Counter to what had been predicted, Mike did attend public school and he did play sports — so well, in fact, that he became the captain of his high school football team. 

But the one challenge that Mike says he couldn't outmanoeuvre was the ability to drive.

"I had become very accustomed to not having [a licence]. But the burden always fell to my wife," Mike said. 

"And so, that really did bother me. There were a number of things I wanted to be able to do with my children, and I felt like I was missing out."

'I can now see so many common things'

In 2017, Mike discovered Dr. Robert Lingua, a surgeon with the Gavin Herbert Eye Institute in Irvine, Calif.

Lingua was developing treatments for congenital nystagmus, and Mike was an ideal candidate — with the exception of his age.

At 42, he was a bit of a risk. Children were typically preferred and better suited for the surgery.

"[The doctor] was concerned about my age being a problem, and he didn't know exactly how it would turn out," Mike said.

Schickerowski underwent a pioneering eye surgery in Irvine, Calif., that allowed him to gain both clarity and 'stereo vision.' (Supplied by Angie Schickerowski)

The surgeries improved Mike's eyesight dramatically, however, and he gained clarity and "stereo vision" — meaning his eyes work together, so he can experience 3-D.

He remembers seeing a flower for the first time in his doctor's office, and being transfixed by its depth, its shape.

He remembers going for dinner the night after surgery, and being mesmerized by a chicken finger.

He is fascinated by detail, and wants to count things like tiles — just because he can now distinguish what was once a blur, he says. 

"It's a level of clarity that was never possible before. I can now see so many common things that people take for granted, that they see on a daily basis," Mike said. 

"Simple things, like a menu board at McDonald's, or traffic signs obviously — even people's eyes. I really had trouble seeing somebody's eyes before."

A complete sense of freedom

In April 2019, Mike achieved what was once considered unimaginable, and got his learner's licence.

That August, Mike saw a Chevrolet Corvette — specifically, a 2017 Corvette Grand Sport in "racing yellow" — and says he just knew.

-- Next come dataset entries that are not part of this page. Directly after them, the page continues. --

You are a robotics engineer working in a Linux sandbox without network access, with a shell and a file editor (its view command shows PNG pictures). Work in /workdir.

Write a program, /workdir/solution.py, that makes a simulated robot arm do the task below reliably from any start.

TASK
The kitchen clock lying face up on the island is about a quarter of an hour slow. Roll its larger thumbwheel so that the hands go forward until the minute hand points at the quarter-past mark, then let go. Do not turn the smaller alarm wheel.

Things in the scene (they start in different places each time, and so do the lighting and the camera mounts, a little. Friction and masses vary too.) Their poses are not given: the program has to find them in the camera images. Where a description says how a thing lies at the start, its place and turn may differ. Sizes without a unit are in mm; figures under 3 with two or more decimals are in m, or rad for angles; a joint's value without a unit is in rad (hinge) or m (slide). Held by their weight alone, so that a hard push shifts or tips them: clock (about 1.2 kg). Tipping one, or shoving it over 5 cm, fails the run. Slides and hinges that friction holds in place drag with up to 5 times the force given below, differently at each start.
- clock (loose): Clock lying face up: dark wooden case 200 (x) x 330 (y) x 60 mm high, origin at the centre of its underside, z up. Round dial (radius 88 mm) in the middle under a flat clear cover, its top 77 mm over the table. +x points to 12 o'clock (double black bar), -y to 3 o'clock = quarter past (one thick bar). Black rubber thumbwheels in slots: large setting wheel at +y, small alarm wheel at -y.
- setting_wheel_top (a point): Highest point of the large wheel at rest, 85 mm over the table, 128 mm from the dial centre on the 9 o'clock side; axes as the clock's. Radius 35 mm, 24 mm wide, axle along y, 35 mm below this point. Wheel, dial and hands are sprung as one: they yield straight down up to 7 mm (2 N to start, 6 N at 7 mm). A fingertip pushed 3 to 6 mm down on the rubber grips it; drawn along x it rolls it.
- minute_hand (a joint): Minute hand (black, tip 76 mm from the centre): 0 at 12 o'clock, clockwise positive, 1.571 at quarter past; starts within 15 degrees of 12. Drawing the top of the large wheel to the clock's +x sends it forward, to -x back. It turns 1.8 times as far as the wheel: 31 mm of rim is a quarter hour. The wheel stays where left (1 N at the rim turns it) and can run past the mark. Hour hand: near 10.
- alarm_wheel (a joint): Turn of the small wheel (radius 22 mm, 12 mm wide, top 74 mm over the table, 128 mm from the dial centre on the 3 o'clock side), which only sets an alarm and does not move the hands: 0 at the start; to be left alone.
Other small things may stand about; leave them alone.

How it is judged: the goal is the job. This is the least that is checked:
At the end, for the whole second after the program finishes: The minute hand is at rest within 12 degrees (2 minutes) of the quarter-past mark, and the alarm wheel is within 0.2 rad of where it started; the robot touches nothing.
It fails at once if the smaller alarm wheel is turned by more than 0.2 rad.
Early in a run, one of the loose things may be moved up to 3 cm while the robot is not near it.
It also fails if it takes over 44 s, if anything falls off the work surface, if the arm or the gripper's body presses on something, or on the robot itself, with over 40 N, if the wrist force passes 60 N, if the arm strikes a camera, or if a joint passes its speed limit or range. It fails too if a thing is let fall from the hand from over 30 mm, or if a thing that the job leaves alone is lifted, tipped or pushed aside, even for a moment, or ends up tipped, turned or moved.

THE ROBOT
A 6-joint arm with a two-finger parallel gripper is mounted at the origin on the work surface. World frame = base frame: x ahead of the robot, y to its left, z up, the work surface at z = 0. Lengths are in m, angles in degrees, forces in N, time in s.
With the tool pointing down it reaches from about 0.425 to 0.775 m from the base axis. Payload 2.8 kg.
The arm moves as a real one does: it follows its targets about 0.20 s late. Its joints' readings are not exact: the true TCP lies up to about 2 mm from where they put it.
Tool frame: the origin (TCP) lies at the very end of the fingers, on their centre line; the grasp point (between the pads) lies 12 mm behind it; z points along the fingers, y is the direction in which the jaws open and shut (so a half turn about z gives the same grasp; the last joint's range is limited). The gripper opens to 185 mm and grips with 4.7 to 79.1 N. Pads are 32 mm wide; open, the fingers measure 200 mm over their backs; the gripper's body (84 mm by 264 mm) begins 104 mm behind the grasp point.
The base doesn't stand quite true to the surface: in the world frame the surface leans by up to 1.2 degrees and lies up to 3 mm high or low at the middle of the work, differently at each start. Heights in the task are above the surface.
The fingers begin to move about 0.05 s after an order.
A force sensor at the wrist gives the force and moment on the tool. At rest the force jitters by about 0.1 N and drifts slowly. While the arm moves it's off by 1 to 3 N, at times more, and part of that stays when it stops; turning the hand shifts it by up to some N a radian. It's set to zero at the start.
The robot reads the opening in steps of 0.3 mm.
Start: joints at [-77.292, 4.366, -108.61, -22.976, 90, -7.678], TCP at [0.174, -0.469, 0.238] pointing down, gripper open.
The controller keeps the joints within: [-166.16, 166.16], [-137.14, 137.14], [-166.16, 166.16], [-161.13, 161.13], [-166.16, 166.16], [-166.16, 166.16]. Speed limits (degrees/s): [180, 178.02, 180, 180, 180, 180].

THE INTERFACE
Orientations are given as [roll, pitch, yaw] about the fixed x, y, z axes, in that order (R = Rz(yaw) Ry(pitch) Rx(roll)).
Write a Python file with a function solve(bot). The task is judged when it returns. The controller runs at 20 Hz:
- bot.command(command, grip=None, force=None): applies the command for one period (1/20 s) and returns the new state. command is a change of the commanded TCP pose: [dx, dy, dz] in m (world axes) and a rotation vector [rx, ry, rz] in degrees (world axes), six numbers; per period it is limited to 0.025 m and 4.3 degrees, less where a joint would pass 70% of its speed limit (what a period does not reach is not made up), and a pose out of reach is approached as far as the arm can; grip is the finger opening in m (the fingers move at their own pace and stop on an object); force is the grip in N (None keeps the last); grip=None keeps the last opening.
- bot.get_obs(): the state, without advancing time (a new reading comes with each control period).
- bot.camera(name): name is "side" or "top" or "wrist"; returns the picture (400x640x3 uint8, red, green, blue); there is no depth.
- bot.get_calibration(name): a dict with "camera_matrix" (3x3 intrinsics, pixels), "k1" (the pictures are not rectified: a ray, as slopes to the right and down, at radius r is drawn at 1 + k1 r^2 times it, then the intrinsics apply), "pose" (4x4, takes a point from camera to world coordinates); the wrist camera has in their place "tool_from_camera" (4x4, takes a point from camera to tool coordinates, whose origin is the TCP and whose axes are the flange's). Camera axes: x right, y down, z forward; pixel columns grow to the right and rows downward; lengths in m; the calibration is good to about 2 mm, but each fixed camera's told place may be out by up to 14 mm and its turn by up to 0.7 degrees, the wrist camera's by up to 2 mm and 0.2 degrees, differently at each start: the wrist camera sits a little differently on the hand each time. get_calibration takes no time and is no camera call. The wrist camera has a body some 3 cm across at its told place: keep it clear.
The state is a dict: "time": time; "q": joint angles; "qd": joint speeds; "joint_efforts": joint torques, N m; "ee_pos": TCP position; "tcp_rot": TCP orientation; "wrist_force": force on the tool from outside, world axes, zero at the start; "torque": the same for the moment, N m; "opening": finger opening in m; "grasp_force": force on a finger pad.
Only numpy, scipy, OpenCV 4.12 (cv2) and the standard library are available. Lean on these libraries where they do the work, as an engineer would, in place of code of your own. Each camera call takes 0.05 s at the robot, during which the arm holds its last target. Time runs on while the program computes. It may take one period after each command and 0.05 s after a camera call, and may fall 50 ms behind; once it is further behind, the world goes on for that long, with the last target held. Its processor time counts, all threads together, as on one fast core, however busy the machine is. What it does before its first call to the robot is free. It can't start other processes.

"That would be my first car, my dream car, a real beauty," Mike said.

This July, he passed his official road test. The car — and a sense of liberation, previously out of reach — are now his.

Mike with his wife, Angie Schickerowski, in front of the UCI Medical Center in Irvine, Calif. (Supplied by Angie Schickerowski.)

"It's amazing. It's a complete sense of freedom that I was always missing," Mike said.

"This gave me the opportunity for one-on-one time with the kids, or even just as a family, just to actually contribute in a way that I was never able to before."

As for the dream car that Mike acknowledges is a "cop magnet" for its racing design and bold colour, Mike says that he enjoys the Corvette's powerful punch, the spin of the tires. But he respects the rules of the road. 

He won't gamble what he has gained.

"I actually am very careful; I'm very respectful of the law, the safety measures," Mike said. "I didn't want to tempt fate to ruin this."